Rather than being owned by TV companies, the history of both clubs comes back to beer. In fact, that's where we find the first and deepest tie. For years and years, the clubs shared ownership under Grupo Modelo. For the 90s and early 00s, each were owned by the same group, with the same frustrations that fans of teams currently sharing ownership have today. 

There were feelings that one team was getting juiced up at the expense of the other or that the ownership group really only cared about Toluca, with which it had a longer history. Nemesio Díez Riega, for whom Toluca's stadium is named today, began working for Modelo in 1945, eight years before he'd become involved with Toluca and a full 14 years before he'd lead the charge to purchase the club.

Santos was purchased in 1993. Those cries of unfairness hardly got any softer with Toluca and Santos meeting twice in the finals during the era and Toluca taking the crown each time, winning the Verano 2000 final 7-1 on aggregate but needing a penalty shootout to win the Bicentenario 2010 tournament under the direction of future Santos boss Chepo de la Torre.

The arrangement continued until Anheuser-Busch InBev bought Grupo Modelo in 2013, with Santos directors including current president Alejandro Irarragorri forming a breakoff company to operate the club and other sporting ventures while Toluca stayed in the hands of the Diez family. The fingerprints of the Modelo era still are on Santos, whose stadium is named for Corona (one of the beers in Modelo's portfolio) with the club's home base called the Territorio Santos Modelo.

There's no finger-pointing to ownership now, though. Santos has become known as a team that develops players in its academy, puts them into the lineup and then is wiling to sell on to recoup a profit. In a city like Torreon, that's important.

When you Google Torreon, the first thing that pops up is a shot of a WalMart taken in 2006. There's more to see and do there than shop at rollback prices, but spending to keep up with their northern rivals in Monterrey or teams like Club America isn't going to happen. Irarragorri has relished, then, results like last week's semi-finals in which Santos' homegrown players rolled over an America side that featured a pair of the high-dollar exports Los Guerreros produce, especially as it gave Torreon something to be proud of.

"It's a very passionate city, and yeah it adds pressure. Pressure is what a player wants: A full stadium, a footballing atmosphere," coach Robert Siboldi said this week.

There's also a considerably sized chip on the shoulder of players from both cities. Toluca's stunning nine-match winning streak during the regular season went mostly ignored by the country's press, which was locked in on Chivas' CONCACAF Champions League run, Club America's ups and downs after an undefeated start and whether Pumas or Cruz Azul would make the playoffs.

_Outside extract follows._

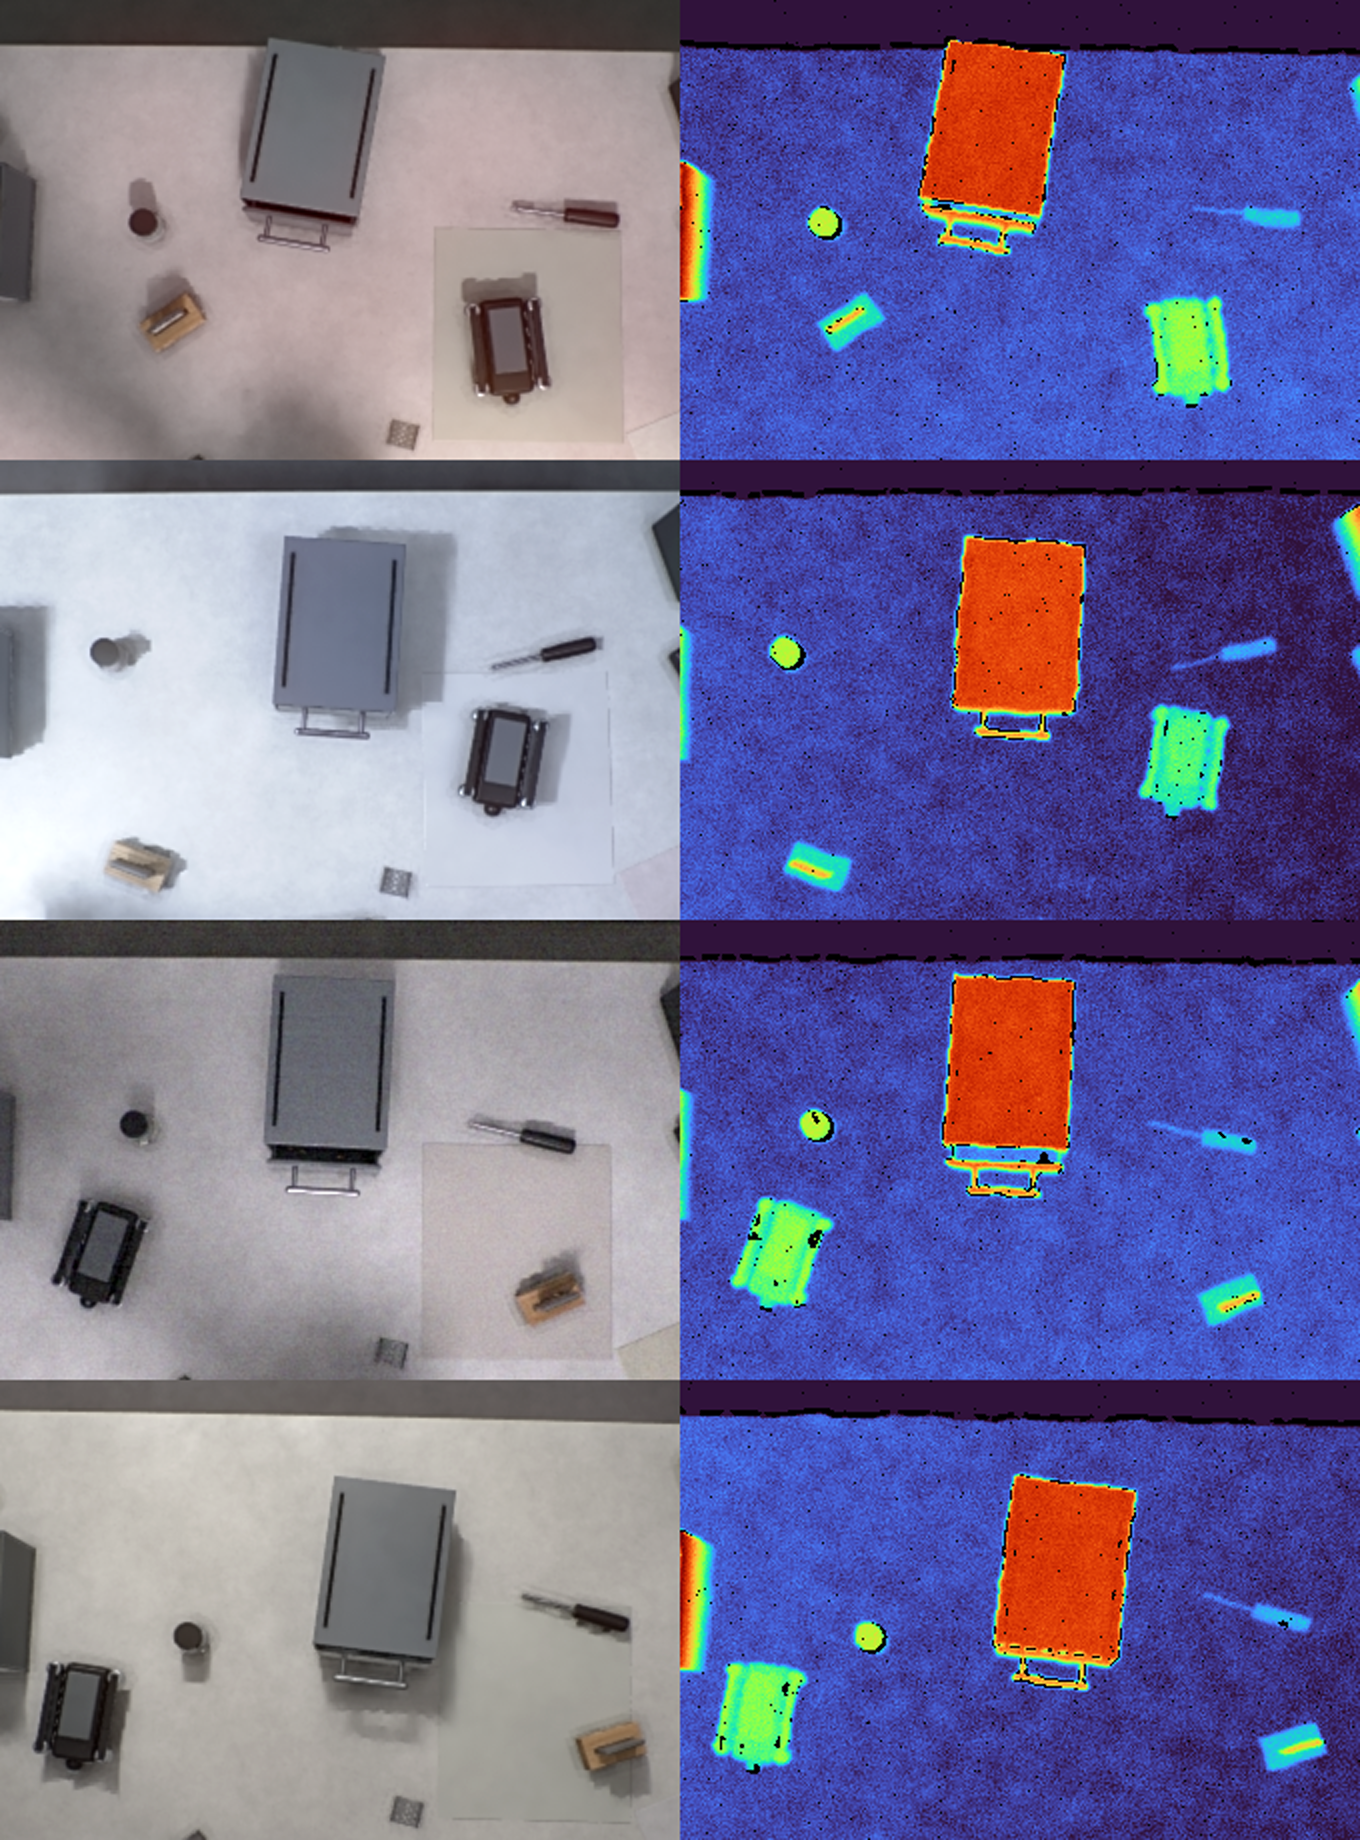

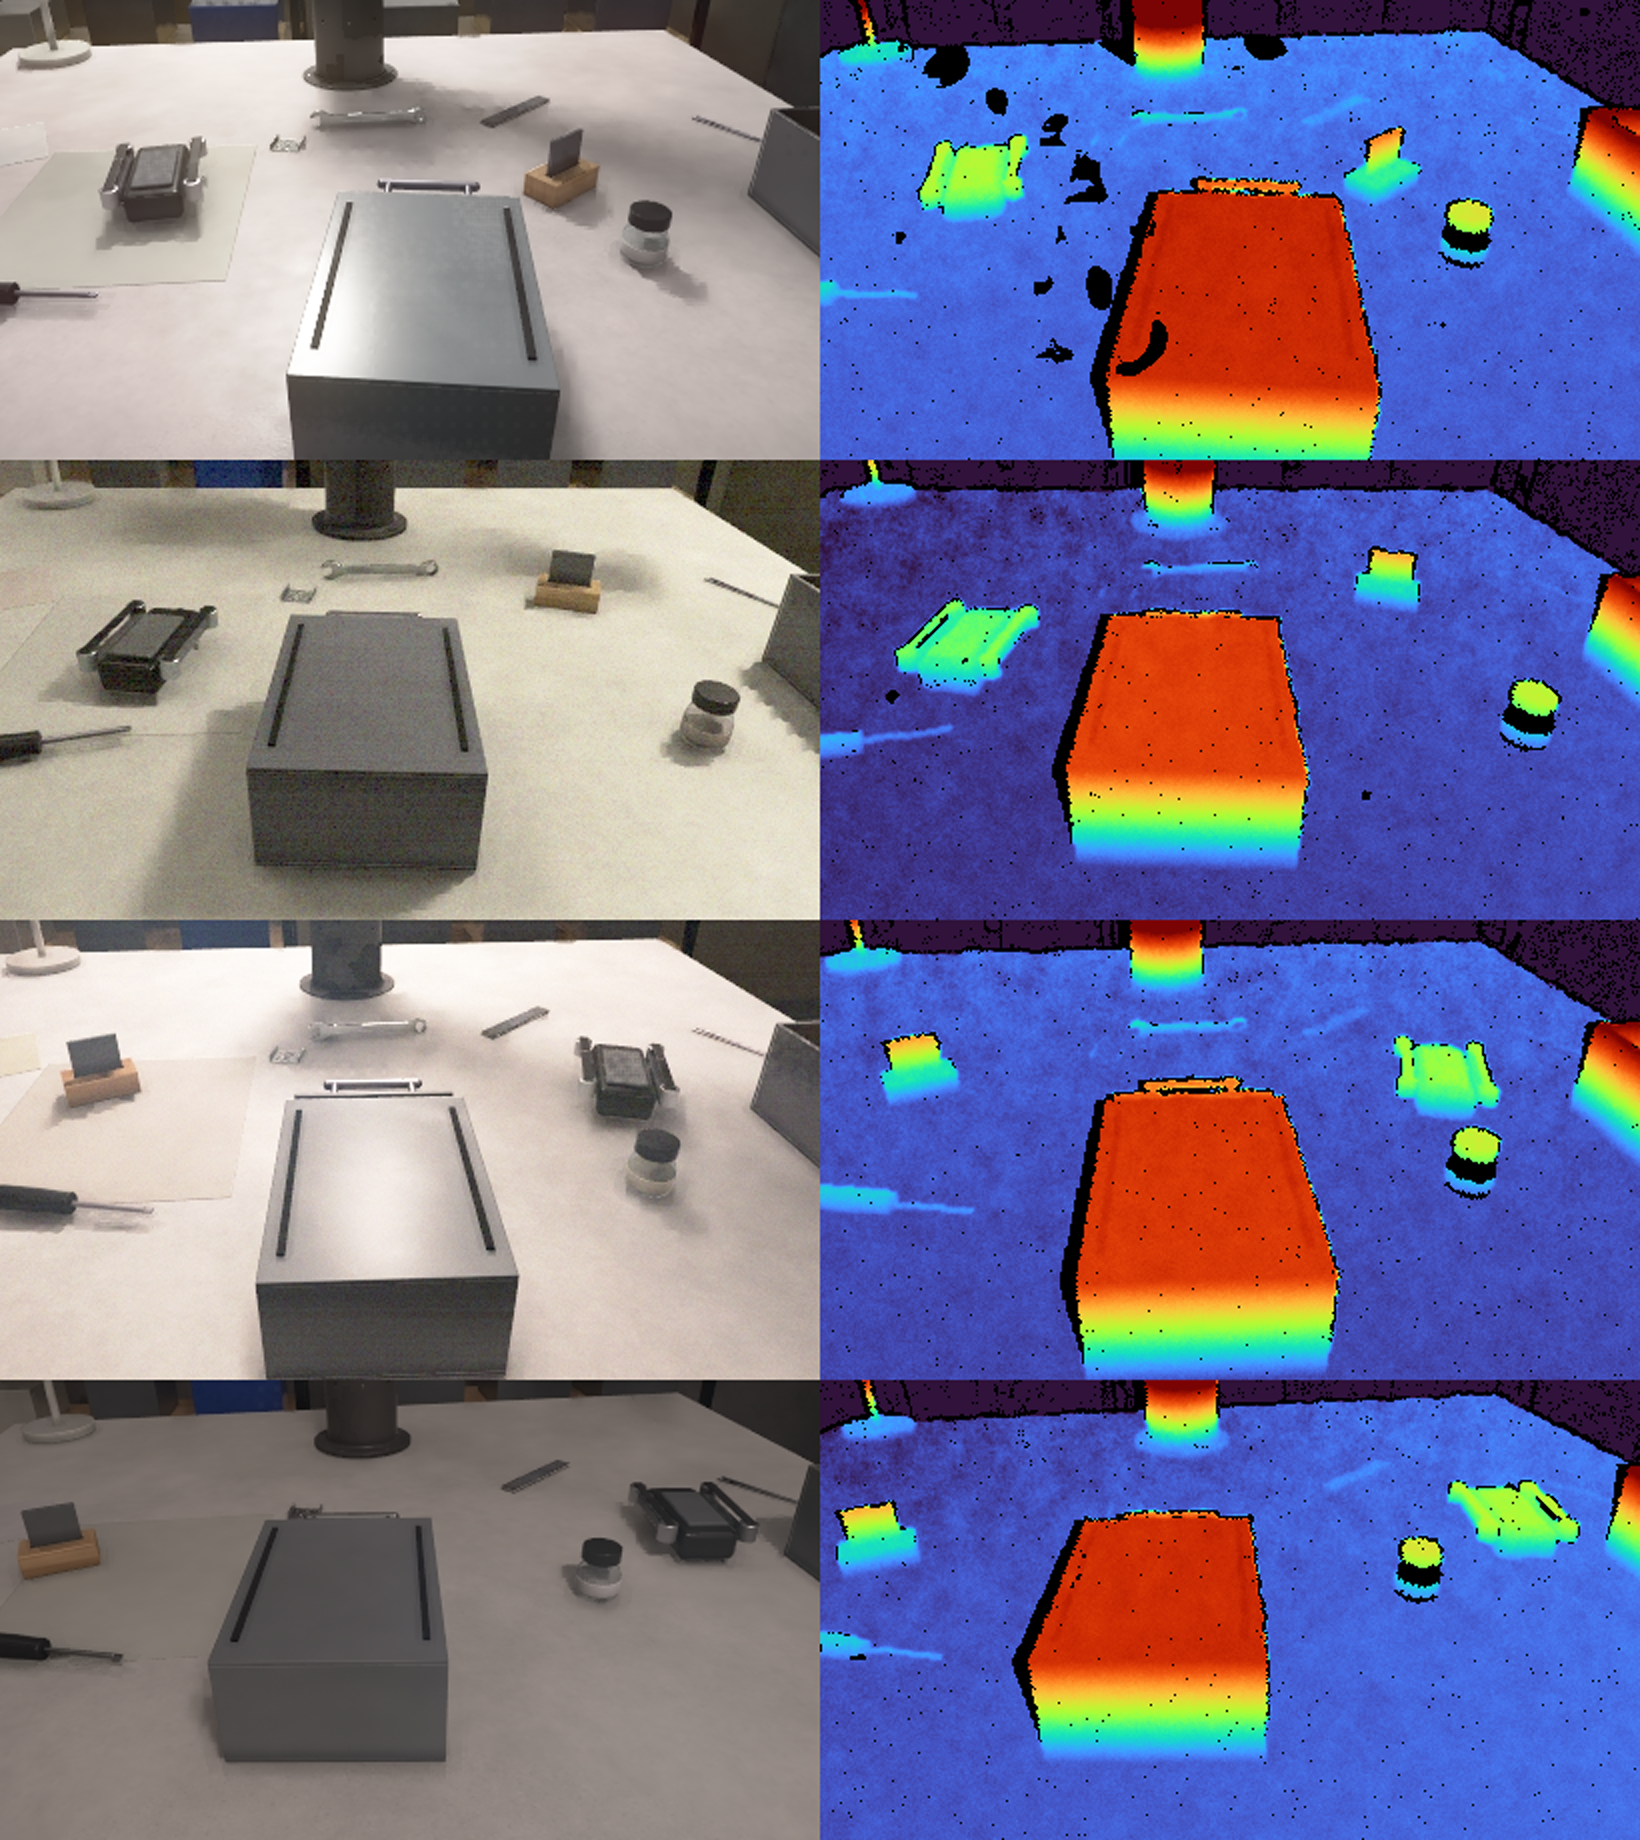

While the Red Devils aren't seen as one of the four biggest teams in Mexico, they've got the third-most titles and an 11th would put them just one short of America and Chivas. 

The ratings may dip from last year's final or other recent contests that have featured the country's biggest clubs, but both Santos Laguna and Toluca are ready to prove their worth and see off their former brothers to earn not only the title but also the recognition that has been lacking for too much of the season. It will be a series that's worth tuning into.